Factors Influencing Gold Detection
Several elements impact how effectively a metal detector can find gold. The size and shape of the gold target play a significant role, as smaller gold flakes or nuggets can be more challenging to detect than larger pieces. Gold’s purity affects its conductivity and the strength of the signal it produces, with higher purity gold providing a clearer signal.
The depth at which gold is buried directly influences detectability, with shallower targets being easier to locate. Ground mineralization, caused by conductive minerals like iron oxides in the soil, can interfere with a detector’s signal, creating “noise” that can mask the presence of gold. Some detectors can adjust for this interference through ground balancing.

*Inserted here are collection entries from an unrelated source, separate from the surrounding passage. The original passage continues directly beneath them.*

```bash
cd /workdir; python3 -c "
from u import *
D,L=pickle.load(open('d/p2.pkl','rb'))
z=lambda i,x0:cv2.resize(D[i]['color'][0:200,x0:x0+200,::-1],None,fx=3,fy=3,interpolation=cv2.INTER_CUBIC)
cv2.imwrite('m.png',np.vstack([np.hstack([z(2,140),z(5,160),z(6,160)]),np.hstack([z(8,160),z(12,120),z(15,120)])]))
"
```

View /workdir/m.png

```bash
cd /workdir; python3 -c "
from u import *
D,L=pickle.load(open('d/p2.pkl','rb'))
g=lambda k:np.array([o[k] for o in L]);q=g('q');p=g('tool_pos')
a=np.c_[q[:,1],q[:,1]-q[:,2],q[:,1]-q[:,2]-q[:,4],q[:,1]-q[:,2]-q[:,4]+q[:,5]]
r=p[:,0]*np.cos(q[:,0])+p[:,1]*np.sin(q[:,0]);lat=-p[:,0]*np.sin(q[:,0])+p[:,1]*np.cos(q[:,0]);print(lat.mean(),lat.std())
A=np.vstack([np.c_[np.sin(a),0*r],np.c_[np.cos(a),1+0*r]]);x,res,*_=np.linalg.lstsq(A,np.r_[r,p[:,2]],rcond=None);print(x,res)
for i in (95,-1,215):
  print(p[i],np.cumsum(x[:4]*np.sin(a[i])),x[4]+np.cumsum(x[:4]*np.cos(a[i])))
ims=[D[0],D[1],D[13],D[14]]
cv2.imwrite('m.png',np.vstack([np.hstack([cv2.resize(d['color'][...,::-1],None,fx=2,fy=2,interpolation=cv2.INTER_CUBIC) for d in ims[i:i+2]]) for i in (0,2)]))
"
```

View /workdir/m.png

Detector technology also plays a role, with Very Low Frequency (VLF) and Pulse Induction (PI) detectors being common types. VLF detectors are known for their sensitivity to smaller gold nuggets and their ability to differentiate between metals. In contrast, PI detectors are generally less affected by highly mineralized soil and can often detect gold at greater depths, particularly larger pieces.
Interpreting Gold Signals
Metal detectors provide various forms of feedback to indicate a target, including audio tones and visual display numbers. Gold typically produces a distinct audio tone that can be learned and recognized by experienced users. Many modern detectors also feature a visual display that shows a Target ID number. This number helps classify the detected metal, with gold usually registering within a specific range of numbers, distinct from iron or other common trash metals.
The process of “discrimination” allows users to filter out unwanted metals based on their conductivity properties. However, setting discrimination too high can cause the detector to ignore small gold pieces, as their signals might resemble those of unwanted metals. Distinguishing gold from other conductive metals requires practice and familiarity with the specific detector’s responses.